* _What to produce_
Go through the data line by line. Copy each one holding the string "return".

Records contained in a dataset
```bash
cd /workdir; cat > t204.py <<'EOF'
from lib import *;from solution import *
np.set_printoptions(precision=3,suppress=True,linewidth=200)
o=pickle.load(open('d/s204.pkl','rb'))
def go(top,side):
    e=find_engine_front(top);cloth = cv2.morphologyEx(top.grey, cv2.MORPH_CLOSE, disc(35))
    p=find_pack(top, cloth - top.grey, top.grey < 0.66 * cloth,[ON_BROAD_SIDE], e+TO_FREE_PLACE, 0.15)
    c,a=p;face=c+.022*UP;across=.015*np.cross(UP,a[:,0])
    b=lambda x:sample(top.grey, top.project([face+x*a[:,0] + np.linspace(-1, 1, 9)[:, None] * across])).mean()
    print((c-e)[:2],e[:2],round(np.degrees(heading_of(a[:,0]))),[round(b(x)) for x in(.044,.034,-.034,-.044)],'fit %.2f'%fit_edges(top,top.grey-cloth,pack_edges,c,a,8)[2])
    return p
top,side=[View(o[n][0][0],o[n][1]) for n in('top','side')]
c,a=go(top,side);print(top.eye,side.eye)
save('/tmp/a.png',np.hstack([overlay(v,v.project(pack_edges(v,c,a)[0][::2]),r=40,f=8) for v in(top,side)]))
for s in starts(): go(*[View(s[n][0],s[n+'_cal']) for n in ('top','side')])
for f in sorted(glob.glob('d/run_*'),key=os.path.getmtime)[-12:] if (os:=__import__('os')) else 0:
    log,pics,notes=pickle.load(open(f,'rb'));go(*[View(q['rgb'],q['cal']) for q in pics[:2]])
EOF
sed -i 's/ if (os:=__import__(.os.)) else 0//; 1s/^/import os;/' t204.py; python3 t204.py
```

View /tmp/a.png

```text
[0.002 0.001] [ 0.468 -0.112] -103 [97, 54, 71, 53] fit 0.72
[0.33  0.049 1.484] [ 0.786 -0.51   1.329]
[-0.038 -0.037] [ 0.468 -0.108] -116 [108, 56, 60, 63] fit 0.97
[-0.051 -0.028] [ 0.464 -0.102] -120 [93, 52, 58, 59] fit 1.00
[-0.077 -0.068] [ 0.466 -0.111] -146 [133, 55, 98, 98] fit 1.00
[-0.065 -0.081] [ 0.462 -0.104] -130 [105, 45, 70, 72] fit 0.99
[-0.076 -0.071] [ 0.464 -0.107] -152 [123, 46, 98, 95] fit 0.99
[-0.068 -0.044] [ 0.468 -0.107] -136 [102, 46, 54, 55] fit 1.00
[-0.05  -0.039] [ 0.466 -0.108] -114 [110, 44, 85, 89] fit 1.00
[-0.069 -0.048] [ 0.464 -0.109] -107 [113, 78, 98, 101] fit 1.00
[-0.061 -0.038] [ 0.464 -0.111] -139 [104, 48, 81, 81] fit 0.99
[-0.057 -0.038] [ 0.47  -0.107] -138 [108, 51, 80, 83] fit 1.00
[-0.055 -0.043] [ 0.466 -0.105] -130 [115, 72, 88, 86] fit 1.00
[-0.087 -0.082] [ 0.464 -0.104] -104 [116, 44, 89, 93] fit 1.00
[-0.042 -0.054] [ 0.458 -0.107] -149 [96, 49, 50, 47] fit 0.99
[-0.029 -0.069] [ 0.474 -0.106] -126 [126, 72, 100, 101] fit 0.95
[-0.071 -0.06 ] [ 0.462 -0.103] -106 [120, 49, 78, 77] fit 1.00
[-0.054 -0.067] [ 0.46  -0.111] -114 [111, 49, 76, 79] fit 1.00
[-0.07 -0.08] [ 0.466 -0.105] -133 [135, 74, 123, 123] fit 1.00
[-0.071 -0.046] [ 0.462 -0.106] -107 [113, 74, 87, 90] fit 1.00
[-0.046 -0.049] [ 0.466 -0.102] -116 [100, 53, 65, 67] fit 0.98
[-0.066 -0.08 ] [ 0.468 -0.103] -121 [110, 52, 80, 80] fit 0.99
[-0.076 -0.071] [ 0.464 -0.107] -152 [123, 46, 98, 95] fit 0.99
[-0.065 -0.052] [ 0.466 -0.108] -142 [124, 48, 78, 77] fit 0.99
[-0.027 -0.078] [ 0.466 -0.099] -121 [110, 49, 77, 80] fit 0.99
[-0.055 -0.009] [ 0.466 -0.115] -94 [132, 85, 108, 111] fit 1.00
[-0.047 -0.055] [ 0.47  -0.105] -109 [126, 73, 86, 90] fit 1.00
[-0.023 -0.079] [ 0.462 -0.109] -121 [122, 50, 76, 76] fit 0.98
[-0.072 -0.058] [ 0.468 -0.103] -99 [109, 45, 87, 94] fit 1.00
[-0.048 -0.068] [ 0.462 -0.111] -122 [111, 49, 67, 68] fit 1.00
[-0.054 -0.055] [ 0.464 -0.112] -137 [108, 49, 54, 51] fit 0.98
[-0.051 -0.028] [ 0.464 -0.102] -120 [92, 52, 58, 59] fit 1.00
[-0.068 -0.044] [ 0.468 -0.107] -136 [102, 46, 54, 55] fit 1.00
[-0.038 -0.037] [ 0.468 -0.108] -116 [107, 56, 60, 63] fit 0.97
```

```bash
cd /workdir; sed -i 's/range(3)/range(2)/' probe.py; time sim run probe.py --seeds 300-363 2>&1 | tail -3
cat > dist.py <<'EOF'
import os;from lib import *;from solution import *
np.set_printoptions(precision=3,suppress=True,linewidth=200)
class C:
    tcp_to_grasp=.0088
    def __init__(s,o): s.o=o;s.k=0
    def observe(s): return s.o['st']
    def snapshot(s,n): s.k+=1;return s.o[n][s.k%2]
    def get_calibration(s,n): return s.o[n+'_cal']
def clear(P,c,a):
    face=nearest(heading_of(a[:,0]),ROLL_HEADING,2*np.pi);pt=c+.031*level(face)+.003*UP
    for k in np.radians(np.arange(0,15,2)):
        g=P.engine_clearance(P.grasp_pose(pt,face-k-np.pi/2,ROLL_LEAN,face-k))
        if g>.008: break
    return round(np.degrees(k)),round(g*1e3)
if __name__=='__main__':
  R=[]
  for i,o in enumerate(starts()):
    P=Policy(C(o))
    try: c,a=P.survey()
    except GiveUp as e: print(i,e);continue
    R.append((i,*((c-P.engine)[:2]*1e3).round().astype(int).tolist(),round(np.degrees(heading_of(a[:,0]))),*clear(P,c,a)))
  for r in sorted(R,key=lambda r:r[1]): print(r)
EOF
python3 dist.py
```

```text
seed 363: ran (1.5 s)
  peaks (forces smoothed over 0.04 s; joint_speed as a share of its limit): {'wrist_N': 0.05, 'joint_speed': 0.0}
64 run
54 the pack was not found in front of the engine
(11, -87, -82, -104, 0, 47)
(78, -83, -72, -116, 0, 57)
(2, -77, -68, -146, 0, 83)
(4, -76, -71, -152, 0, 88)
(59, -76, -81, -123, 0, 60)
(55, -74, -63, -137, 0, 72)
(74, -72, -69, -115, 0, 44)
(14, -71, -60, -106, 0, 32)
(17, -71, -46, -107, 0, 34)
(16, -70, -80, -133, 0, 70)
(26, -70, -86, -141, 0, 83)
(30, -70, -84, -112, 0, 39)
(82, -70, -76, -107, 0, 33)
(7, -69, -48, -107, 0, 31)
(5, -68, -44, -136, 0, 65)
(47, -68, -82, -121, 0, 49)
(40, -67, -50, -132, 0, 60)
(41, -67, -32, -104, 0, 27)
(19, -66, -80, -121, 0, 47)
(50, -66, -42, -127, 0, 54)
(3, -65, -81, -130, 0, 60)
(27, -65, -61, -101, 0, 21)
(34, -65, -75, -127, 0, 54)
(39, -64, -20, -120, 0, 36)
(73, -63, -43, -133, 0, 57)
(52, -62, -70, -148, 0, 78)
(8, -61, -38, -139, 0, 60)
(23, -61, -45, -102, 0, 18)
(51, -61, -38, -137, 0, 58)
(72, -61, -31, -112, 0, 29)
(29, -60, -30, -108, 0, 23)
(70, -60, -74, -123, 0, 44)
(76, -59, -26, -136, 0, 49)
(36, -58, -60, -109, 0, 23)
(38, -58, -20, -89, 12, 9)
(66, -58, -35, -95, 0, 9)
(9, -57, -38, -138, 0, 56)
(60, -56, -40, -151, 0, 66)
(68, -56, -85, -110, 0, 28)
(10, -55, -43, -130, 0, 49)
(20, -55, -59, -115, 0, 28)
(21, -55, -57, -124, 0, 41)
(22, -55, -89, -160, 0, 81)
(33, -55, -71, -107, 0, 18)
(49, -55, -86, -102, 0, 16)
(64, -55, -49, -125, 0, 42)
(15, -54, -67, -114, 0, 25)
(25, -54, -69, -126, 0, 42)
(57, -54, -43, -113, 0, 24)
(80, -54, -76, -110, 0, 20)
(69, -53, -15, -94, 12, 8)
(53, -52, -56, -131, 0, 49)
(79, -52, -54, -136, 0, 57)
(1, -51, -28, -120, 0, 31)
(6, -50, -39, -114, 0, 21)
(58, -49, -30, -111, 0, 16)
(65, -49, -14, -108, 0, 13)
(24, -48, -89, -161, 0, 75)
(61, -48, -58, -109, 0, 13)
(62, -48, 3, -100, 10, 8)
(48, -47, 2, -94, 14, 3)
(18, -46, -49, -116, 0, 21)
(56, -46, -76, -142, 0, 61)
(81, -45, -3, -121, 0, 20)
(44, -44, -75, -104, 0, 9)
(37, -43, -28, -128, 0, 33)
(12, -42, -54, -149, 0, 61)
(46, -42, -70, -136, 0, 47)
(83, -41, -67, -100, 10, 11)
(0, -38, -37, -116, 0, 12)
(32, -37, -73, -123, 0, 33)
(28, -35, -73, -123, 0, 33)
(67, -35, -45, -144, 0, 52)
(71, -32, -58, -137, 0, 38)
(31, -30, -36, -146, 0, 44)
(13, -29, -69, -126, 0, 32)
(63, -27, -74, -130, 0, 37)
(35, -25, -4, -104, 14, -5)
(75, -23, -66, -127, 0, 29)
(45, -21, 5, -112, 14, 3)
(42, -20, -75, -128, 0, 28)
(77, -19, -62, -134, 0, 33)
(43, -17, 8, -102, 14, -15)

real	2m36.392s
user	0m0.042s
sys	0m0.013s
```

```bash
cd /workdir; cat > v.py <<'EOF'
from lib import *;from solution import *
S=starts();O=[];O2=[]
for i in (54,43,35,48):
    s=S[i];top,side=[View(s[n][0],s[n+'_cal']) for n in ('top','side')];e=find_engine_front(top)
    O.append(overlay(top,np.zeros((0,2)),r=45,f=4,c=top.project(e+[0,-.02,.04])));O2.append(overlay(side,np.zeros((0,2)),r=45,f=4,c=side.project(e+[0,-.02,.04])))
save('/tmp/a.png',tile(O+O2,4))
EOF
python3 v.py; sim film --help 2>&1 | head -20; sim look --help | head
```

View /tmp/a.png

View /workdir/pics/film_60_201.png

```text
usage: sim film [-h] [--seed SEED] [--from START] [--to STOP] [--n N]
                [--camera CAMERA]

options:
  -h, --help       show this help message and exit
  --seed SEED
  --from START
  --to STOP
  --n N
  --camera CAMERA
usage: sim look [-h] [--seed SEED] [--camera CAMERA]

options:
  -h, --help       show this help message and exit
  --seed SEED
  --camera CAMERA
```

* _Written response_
    return p
    def observe(s): return s.o['st']
    def snapshot(s,n): s.k+=1;return s.o[n][s.k%2]
    def get_calibration(s,n): return s.o[n+'_cal']
    return round(np.degrees(k)),round(g*1e3)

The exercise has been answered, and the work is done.